3-Dustin Byfuglien (Thrashers)
Byfuglien emerged last year as a key contributor on the Blackhawks Cup-winning team---but did so as a forward. Traded to Atlanta, and switched to defense, Byfuglien has responded with his best year as a pro---not only producing a career-best 41 points, but playing a rugged, physical style in his own end. His is one of the NHL's best stories in the season's first half.

Vezina Trophy

1-Tim Thomas (Bruins)
A Vezina winner two years ago---and replaced as the team's No. 1 goalie by Tuukka Rask last season---Thomas has been nothing short of sensational for the Bruins this season. Thomas leads the league with a phenomenal .946 save percentage,  1.77 goals against average, and six shutouts. He has stopped 922 of the 975 shots he has faced in 30 games. Surreal. His perseverence is commendable to return to top form this year at the age of 36.

2-Jonathan Quick (Kings)
Many people, myself included, thought before the season that rookie Jonathan Bernier would be the Kings No. 1 goalie by now. But Quick has squashed those thoughts with a fairly remarkable first half of play. Though he played often---and well---a year ago, Quick has been a much sharper goalie this season, posting a 2.18 goals against average and .920 save percentage in 32 appearances. Quick is a major reason why the Kings---who disappointed in so many areas of play in the first half---have not fallen out of playoff contention in the West.

3-Jonas Hiller (Ducks)
With J.S. Giguere long since traded, Hiller is The Man in Anaheim, and his league-high 40 appearances attest to that fact. He has posted a respectable 2.43 goals against---and an excellent .927 save percentage---for an average Ducks squad, which gives him a slight edge over other Vezina contenders like Marc-Andre Fleury, Ondrej Pavelec, Roberto Luongo, Henrik Lundqvist, and Carey Price.

Calder Trophy

1-Corey Crawford (Blackhawks)
While this year's rookie crop is not like last year's---which was the year of the rookie goaltender---Crawford is my pick as top rookie, so far, for having solidified the defending Cup champs netminding. Veteran Marty Turco was supposed to be the No. 1 in Chicago after Anttii Niemi was allowed to head to San Jose as a free agent, but Crawford clearly has supplanted him by winning 7 of his last 9 starts, including back-to-back shutouts in his last two games. Crawford is 15-8-1 with a 2.14 goals against average and .920 save percentage playing under the intense pressure which comes with being the defending champ. That is more than impressive.

2-Logan Couture (Sharks)
Though he did play in 25 regular season---and 15 post-season---games a year ago for the Sharks, Couture is still eligible for the Calder, and his league rookie-high 19 goals are too hard to ignore. Even recently when the puck has not been going in for him, Couture keeps driving for goals---firing shots on goal with abandon. A bit dinged up now, Couture has become an important player for the Sharks as they seek to secure a playoff spot in the season's second half.

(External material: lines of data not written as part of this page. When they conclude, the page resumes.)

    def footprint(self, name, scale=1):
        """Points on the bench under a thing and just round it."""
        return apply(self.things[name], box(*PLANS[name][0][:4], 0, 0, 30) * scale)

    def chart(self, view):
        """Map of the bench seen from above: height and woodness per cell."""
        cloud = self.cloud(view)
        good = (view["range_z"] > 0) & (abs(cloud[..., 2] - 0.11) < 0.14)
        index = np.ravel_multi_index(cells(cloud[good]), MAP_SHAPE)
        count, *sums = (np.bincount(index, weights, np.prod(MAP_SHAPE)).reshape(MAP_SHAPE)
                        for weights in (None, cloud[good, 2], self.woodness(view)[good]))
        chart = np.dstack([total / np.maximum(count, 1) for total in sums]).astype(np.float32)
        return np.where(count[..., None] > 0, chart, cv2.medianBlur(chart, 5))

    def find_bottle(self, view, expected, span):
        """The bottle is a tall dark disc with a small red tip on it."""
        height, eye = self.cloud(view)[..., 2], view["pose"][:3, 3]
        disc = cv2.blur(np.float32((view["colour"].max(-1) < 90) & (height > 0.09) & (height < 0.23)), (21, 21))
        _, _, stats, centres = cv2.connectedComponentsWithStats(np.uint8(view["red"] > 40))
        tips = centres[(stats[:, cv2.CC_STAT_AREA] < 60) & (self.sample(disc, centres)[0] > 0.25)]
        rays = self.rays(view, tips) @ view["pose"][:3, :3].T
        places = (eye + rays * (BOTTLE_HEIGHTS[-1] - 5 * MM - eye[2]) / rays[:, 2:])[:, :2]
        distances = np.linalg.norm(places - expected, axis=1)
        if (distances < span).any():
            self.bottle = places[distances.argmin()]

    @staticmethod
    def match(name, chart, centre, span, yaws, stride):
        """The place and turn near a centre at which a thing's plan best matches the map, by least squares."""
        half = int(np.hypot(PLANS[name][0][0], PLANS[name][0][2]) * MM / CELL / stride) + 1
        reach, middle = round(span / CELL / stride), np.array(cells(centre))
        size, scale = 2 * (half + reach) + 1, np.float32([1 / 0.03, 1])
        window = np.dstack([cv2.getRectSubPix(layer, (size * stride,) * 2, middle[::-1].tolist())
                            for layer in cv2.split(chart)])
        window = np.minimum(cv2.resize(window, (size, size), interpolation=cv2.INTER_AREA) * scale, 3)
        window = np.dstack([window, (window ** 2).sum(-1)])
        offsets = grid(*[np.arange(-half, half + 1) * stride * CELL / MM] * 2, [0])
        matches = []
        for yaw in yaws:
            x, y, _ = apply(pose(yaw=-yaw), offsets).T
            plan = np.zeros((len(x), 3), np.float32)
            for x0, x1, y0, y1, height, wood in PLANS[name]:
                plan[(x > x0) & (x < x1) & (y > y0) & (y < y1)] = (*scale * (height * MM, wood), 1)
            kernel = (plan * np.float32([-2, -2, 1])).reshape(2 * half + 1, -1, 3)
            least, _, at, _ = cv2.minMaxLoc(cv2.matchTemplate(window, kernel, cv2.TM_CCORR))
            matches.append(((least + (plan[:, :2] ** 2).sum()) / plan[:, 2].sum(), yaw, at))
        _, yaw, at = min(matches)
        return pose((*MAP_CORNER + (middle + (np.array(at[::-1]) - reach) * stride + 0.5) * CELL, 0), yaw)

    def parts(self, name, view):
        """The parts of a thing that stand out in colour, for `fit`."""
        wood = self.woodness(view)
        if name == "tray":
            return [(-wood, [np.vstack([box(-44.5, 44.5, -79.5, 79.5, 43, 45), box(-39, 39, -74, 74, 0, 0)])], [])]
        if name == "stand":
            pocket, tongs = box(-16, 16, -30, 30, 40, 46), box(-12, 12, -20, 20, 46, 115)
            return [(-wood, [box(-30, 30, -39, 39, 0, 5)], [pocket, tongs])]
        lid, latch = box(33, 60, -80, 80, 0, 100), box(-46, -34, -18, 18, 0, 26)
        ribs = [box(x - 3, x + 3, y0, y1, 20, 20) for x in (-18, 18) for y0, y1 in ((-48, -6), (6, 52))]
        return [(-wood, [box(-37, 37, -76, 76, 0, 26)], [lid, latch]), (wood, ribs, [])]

3-Jeff Skinner (Hurricanes)
Boy, this is quite the toss up because there are many deserving candidates to fit into this top 3 of what is a terrific rookie class. Derek Stepan, Taylor Hall, Kevin Shattenkirk, John Carlson, and Brad Marchand are just some that deserve mention here. But Skinner is the most dynamic rookie I have seen all year, and the precocious 18 year-old does lead all NHL rookies in scoring with 33 points, so he gets the slight nod over the others.

Jack Adams Trophy

1-Alain Vignault (Canucks)
Vignault has his club atop the entire league with 62 points, and has recorded at least one point in its last 17 games (14-0-3). That is tremendous consistency, which is also proven by the fact that the Canucks have lost only 8 times in regulation over 42 games. They also have a +43 goal differential, scoring 145 goals and allowing just 102. This is a very talented team, but credit Vignault with pushing them to the top of the entire league halfway through the season, playing the majority of their games in the extremely tough Western Conference.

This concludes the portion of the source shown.